Frisches Aroma aus dem Garten: mit einem Kräuterbeet bekommt die sommerliche Küche noch mehr Pepp und Würze. Das beginnt bei Schnittlauch und Petersilie für den leichten Kräuterquark und reicht bis zu exotischen Genüssen wie Wasserpfeffer oder Zitronengras. Der Vorteil: die meisten Kräuter sind genügsame Pflanzen und benötigen nur wenig Platz. Neben einem richtigen Beet im Garten eignen sich daher auch Balkonkästen oder kleinere Pflanzschalen, um eine Sammlung anzulegen. Da nicht alle Pflanzen zueinander passen und auch die Wünsche an Licht und Luft teilweise sehr unterschiedlich sind, muss man allerdings ein paar Punkte beachten.

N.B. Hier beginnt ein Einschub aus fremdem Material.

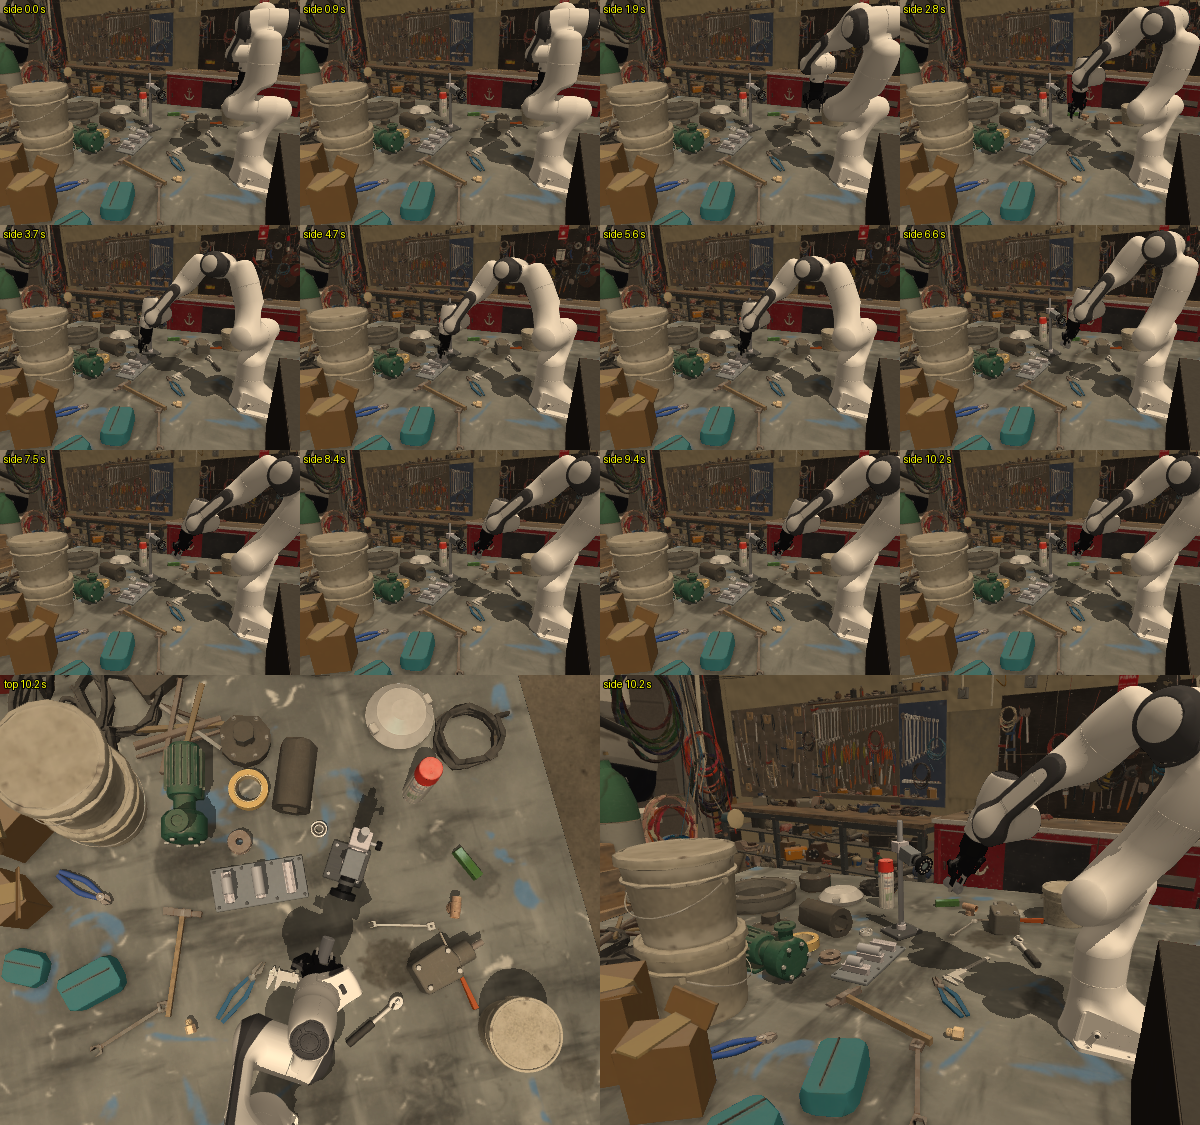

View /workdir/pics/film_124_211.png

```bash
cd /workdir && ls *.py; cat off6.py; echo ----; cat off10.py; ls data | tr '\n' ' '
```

Heimische Kräuter lassen sich zum Beispiel gut mit in ein Gemüsebeet setzen. Ob Bärlauch, Kresse oder Dill – wenn die Erde ausreichend Nährstoffe bietet, gedeihen sie auch zwischen anderen Pflanzen. Sonnenanbeter wie Thymian, Basilikum, Rosmarin und Oregano lieben dagegen magere und lockere Böden. Wer ausreichend Platz hat, kann nordische und mediterrane Pflanzen daher in einem eigenen Kräuterbeet unterbringen. Als Alternative bieten sich Pflanzkästen, Kübel oder eine Kräuterspirale, wie man sie etwa bequem bei otto.de bestellen kann. Um die richtige Mischung aus Würz- und Heilkräutern zusammenzustellen, lohnt außerdem ein Blick in Fachshops wie kraeuter-duftpflanzen.de. Für die Anzucht im Frühjahr bieten sich viele Kräuter als Saatgut. Wer erst später einsteigt oder mehrjährige Pflanzen ziehen möchte, greift zu Ware aus dem Gewächshaus.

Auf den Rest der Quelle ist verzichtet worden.